Founded in 2009 by Joe and Frank McKenzie, Xupes restores and retails pre-owned luxury goods including watches, jewellery, handbags, art and antiques and is an accredited Cartier and Omega servicing centre.

The multi-million pound funding from Downing managed funds will be invested in IT infrastructure, additional staff and further diversification of its product range in response to growing customer and product demand.

Xupes has seen rapid growth and now has a 25-strong team managing the online store and providing expert restoration to products in addition to a showroom at Wickham Hall, Bishops Stortford.
Shoosmiths' corporate team was led by partner Sanjeev Sharma with senior associate Iain Butler and solicitor Laura Whitfield assisting.

James Lewis, Investment Director at Downing, commented: 'Investing in Xupes was an easy decision for us with both the e-commerce market and demand for luxury goods growing significantly in recent years. As always the team at Shoosmiths provided a seamless service with fantastic legal advice that has ensured the timely completion of the transaction. We look forward to the many opportunities ahead with Xupes and the progressing of an ambitious growth plan.'

Sanjeev Sharma added: 'We are extremely pleased to have once again assisted long standing client Downing on another exciting investment opportunity.

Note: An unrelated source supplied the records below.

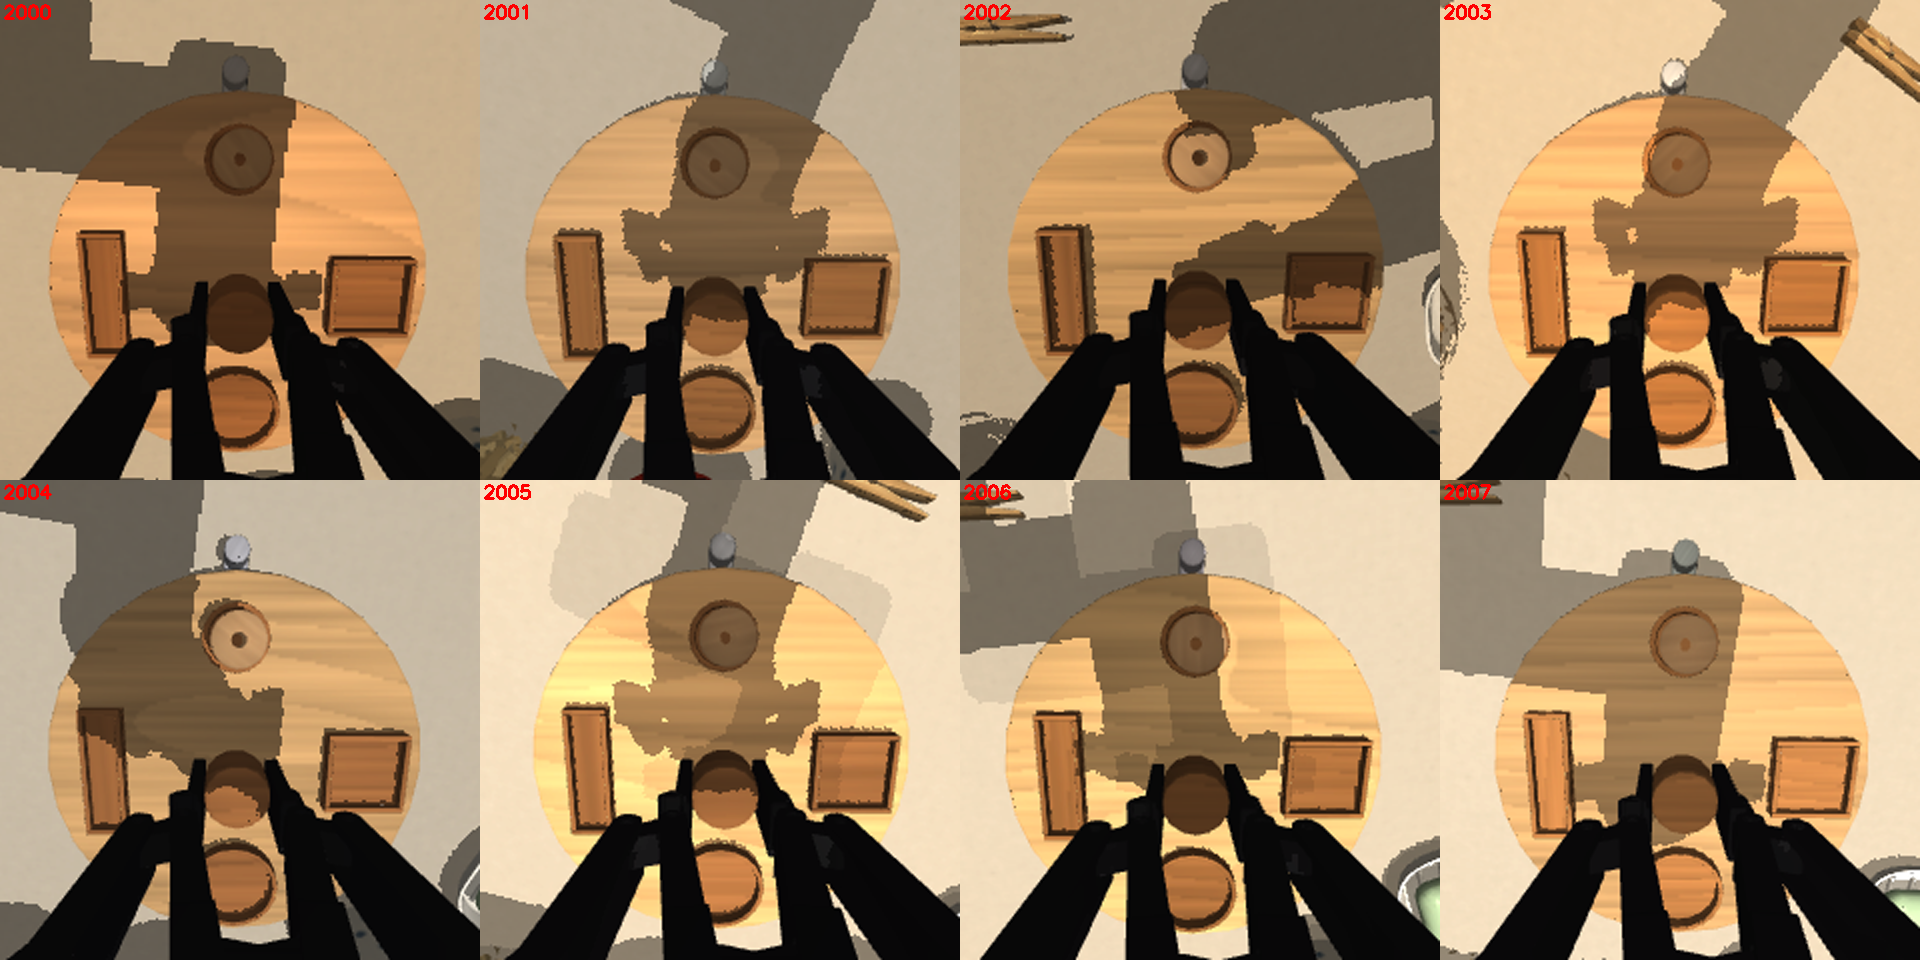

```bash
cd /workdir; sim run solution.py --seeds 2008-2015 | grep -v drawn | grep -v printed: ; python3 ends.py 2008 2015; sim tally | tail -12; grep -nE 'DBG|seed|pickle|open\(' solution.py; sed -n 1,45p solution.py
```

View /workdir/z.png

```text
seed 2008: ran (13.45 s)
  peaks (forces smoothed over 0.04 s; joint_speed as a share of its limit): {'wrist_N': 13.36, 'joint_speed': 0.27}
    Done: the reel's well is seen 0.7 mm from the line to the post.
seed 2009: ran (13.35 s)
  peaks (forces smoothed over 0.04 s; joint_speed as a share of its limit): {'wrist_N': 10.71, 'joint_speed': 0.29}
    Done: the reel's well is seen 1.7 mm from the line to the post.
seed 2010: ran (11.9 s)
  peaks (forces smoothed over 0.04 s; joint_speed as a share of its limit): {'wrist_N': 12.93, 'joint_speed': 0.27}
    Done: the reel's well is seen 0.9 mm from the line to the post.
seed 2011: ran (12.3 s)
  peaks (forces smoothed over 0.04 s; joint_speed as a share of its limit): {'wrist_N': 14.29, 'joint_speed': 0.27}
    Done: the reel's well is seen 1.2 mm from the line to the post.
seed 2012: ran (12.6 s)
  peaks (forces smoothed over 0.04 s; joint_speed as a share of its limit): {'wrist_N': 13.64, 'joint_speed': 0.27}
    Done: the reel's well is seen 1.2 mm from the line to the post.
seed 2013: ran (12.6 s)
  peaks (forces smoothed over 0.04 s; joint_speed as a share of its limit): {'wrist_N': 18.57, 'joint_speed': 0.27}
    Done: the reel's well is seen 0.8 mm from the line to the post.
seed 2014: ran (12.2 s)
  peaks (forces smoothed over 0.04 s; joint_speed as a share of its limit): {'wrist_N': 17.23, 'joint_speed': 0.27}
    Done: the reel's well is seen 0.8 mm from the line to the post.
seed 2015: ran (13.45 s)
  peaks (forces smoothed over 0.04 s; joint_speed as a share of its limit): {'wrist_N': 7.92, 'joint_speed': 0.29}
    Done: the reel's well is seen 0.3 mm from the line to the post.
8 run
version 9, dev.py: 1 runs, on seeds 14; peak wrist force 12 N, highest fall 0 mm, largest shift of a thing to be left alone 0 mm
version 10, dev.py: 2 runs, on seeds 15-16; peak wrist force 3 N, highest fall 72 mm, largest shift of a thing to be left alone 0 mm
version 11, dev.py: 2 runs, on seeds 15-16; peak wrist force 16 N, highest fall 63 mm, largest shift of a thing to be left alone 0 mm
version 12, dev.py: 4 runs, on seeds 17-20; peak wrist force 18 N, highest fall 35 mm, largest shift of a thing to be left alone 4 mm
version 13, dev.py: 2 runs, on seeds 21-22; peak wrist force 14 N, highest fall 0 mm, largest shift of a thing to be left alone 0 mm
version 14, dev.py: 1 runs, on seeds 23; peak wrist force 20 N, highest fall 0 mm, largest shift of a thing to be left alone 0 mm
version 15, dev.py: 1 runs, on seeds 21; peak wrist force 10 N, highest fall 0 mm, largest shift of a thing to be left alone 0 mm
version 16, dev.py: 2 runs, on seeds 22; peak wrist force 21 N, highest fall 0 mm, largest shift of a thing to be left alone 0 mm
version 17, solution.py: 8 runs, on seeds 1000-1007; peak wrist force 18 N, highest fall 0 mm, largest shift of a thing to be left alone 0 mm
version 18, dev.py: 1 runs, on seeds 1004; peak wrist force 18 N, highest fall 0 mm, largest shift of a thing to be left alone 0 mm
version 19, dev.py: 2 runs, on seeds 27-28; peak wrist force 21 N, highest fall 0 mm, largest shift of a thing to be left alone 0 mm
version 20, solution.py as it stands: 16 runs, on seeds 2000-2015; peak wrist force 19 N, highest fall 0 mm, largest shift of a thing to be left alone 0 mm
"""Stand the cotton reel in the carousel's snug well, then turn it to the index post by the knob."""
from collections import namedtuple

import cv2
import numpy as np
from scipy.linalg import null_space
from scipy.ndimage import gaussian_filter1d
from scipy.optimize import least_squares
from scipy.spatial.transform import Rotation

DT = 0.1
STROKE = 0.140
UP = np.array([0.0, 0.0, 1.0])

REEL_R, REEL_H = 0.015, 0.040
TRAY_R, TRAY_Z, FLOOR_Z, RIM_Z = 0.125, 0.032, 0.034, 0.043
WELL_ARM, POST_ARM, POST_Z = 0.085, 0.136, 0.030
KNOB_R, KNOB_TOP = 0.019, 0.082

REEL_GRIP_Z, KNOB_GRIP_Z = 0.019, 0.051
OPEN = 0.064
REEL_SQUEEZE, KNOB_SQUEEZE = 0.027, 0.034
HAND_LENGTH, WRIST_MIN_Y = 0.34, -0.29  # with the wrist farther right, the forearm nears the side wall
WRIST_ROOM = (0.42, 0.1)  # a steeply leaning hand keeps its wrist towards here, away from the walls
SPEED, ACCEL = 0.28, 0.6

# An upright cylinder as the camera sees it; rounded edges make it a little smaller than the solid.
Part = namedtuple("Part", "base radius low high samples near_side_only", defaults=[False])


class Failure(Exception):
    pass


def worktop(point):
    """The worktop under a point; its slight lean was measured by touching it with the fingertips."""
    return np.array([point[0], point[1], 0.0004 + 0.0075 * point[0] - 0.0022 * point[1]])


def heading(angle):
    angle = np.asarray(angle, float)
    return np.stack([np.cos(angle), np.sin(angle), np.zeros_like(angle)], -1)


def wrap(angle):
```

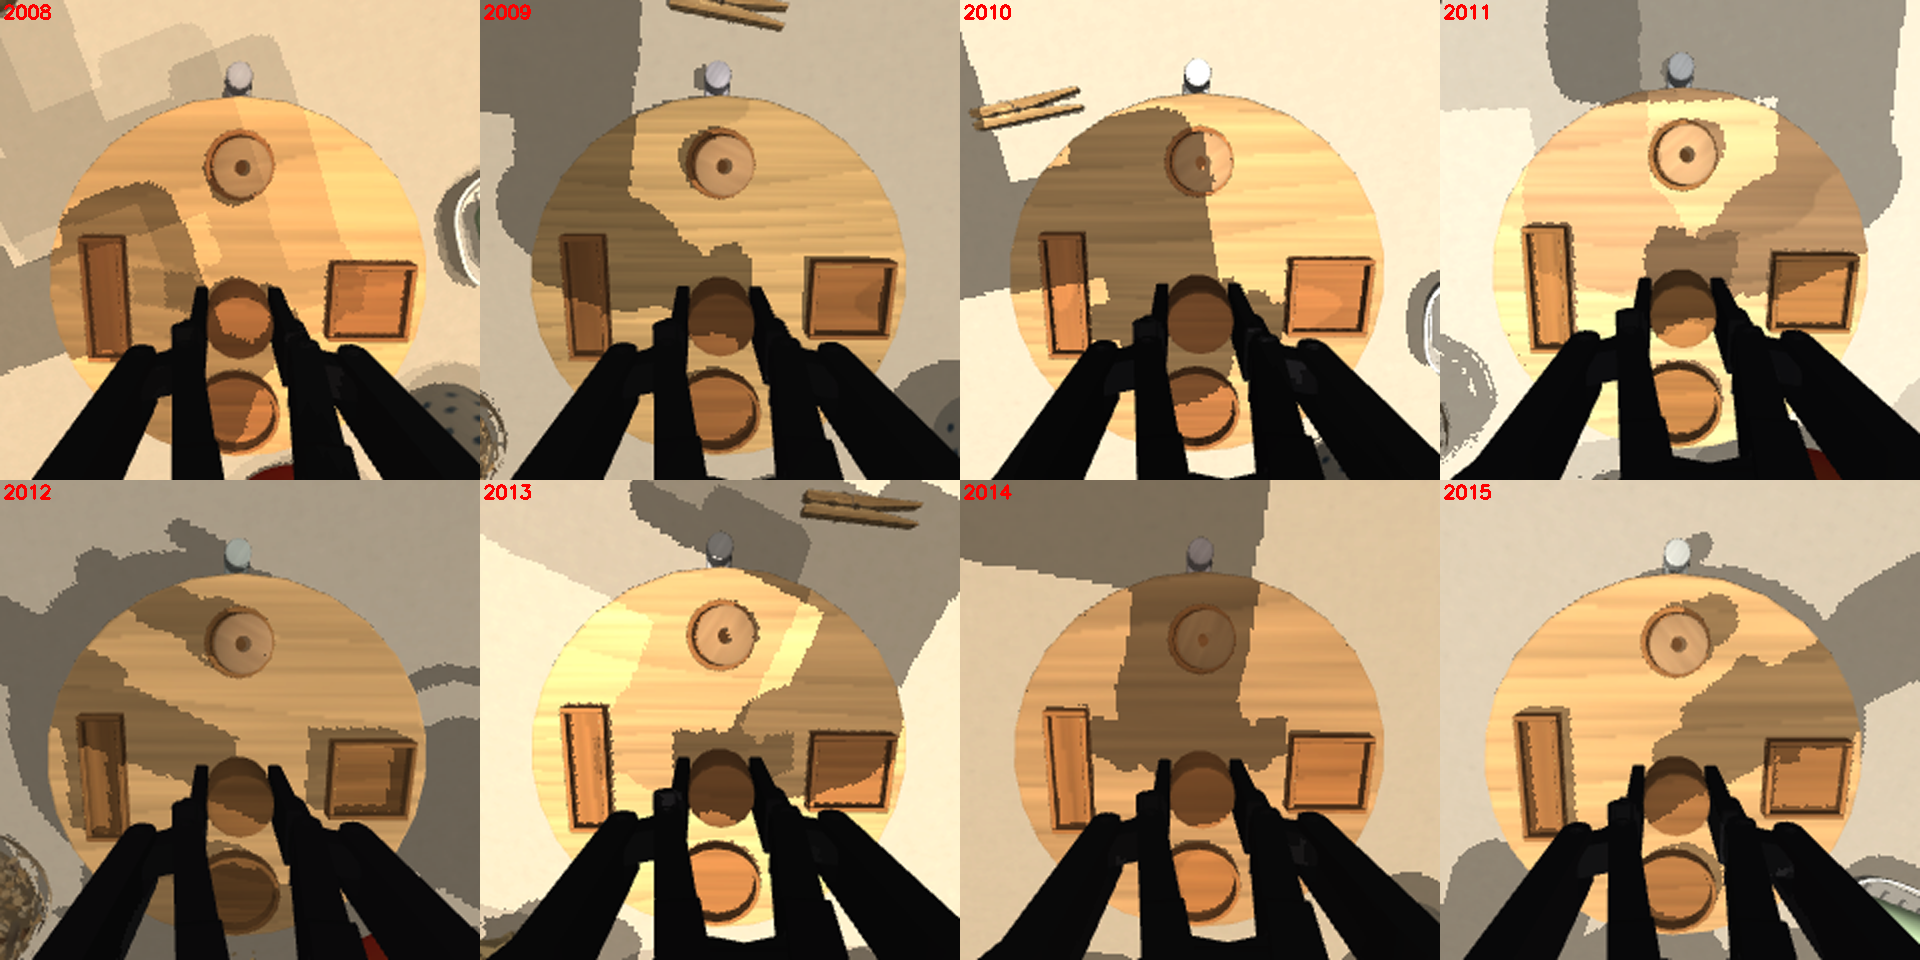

We wish all parties the best of luck and look forward to working with Downing again in the near future.'

Shoosmiths LLP is one of the most active UK law firms in the area of advanced manufacturing and tech start-ups, acting for founders, investors, funders, and research organisations, who look to the firm for VCT, EIS and SEIS tax advice, IP and commercialisation. Shoosmiths was recently 'Highly Commended' in the EIS Awards 2017 and was a finalist at the Investor Allstar Awards 2016.

Nationally, the corporate team is ranked in first place by deal volume in Experian's 2016 MarketIQ UK & Ireland M&A league tables. The team was recognised for its mergers and acquisitions expertise at the 2015 M&A Awards, winning the Law Firm of the Year category.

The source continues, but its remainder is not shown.